To standardize the reporting of spinal stenosis and disc herniations on advanced imaging, Beattie et al. developed a highly reproducible classification system for both spinal nerve and thecal sac deformation. This grading scale is essential for academic communication and surgical decision-making.

Table 39-2: Classification for Spinal Nerve and Thecal Sac Deformation

Spinal Nerve Deformation (in Lateral Recess or Intervertebral Foramen)
* Grade 0 (Absent): No visible disc material contacting or deforming the nerve root.
* Grade I (Minimal): Contact with disc material deforming the nerve, but displacement is < 2 mm.
* Grade II (Moderate): Contact with disc material displacing the nerve ≥ 2 mm; the nerve is still clearly visible and not obscured by disc material.
* Grade III (Severe): Contact with disc material completely obscuring the nerve root.
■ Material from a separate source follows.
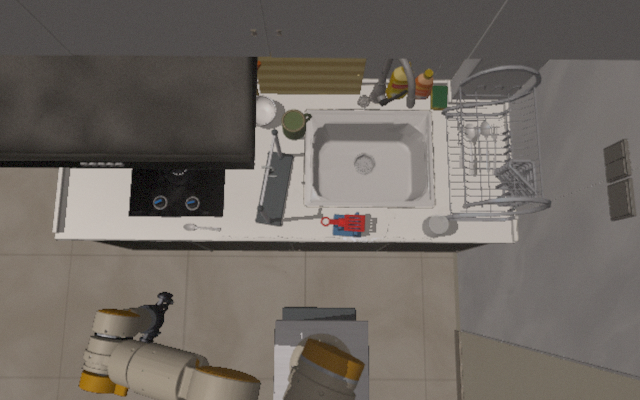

Thecal Sac Deformation (in Vertebral Canal)
* Grade 0 (Absent): No visible disc material contacting or deforming the thecal sac.
* Grade I (Minimal): Disc material is in direct contact with the thecal sac without significant compression.
* Grade II (Moderate): Disc material deforming the thecal sac; however, the anteroposterior (AP) distance of the thecal sac remains ≥ 7 mm.
* Grade III (Severe): Disc material severely deforming the thecal sac; the anteroposterior (AP) distance of the thecal sac is reduced to < 7 mm.
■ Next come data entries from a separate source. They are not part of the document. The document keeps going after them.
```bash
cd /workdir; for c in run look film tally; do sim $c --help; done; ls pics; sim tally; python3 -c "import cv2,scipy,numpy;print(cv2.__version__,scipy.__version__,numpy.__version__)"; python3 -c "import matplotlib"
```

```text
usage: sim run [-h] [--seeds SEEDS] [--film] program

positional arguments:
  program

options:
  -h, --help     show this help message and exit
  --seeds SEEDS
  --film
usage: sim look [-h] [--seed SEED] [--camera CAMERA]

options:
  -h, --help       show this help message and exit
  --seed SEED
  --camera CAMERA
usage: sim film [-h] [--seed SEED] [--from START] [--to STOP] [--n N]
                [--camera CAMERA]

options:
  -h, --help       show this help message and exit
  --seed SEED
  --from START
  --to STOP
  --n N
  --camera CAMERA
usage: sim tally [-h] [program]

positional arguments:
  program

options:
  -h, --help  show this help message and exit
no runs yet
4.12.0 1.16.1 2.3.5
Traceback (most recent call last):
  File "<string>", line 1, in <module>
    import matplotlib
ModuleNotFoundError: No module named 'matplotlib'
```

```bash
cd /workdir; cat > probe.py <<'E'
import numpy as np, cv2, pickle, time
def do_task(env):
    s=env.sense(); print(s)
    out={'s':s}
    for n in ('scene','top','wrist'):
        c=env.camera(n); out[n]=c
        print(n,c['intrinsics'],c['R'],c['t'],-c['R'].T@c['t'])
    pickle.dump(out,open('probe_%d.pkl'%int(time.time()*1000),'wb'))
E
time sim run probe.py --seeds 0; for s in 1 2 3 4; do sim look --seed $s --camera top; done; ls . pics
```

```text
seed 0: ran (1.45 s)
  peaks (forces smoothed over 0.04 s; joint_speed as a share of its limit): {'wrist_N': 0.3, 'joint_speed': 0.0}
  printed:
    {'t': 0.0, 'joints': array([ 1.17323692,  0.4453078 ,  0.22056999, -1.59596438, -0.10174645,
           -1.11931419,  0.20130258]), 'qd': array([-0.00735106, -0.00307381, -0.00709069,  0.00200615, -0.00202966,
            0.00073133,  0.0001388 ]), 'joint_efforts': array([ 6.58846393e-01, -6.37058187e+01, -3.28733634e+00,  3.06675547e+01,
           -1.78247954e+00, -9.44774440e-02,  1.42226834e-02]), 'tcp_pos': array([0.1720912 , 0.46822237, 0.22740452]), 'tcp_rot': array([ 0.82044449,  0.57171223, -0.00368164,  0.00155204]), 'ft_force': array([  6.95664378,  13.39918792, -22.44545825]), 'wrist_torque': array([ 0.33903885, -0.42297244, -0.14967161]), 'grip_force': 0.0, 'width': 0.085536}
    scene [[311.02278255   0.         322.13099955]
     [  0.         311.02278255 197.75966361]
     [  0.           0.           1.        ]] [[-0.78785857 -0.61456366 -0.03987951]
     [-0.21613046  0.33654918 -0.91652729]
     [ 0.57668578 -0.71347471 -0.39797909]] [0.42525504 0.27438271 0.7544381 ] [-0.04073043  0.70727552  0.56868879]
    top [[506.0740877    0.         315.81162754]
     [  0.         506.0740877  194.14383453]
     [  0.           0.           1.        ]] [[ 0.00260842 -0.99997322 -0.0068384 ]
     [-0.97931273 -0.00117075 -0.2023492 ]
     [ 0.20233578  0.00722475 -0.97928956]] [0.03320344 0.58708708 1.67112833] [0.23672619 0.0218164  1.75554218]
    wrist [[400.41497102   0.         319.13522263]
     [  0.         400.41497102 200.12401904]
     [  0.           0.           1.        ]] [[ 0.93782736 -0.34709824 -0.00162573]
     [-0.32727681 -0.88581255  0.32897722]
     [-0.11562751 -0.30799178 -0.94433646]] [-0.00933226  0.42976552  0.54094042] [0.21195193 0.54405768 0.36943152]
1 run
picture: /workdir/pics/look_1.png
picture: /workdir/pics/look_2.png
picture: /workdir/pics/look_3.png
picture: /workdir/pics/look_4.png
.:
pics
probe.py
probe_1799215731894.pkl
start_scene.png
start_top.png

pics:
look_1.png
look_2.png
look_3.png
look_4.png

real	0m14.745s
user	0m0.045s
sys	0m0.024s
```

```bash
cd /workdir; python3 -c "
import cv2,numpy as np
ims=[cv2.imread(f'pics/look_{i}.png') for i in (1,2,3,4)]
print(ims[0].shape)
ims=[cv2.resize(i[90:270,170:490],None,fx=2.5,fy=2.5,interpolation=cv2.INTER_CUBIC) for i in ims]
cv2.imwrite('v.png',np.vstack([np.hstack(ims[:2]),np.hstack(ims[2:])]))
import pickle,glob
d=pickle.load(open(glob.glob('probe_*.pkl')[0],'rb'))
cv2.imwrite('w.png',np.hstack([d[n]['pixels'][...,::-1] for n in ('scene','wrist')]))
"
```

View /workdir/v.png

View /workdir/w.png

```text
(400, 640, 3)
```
(Adapted from Beattie PF, Meyers SP, Stratford P, et al: Associations between patient report of symptoms and anatomical impairment visible on lumbar magnetic resonance imaging, Spine 25:819, 2000.)

Conclusion

Mastery of spinal diagnostic studies requires more than the ability to read a radiology report; it demands a profound understanding of the biomechanical, pharmacological, and technical principles underlying each modality. By judiciously applying plain radiography, executing flawless myelography when indicated, and leveraging the advanced reformative capabilities of modern CT, the orthopaedic surgeon can navigate the most complex spinal pathologies with precision and confidence.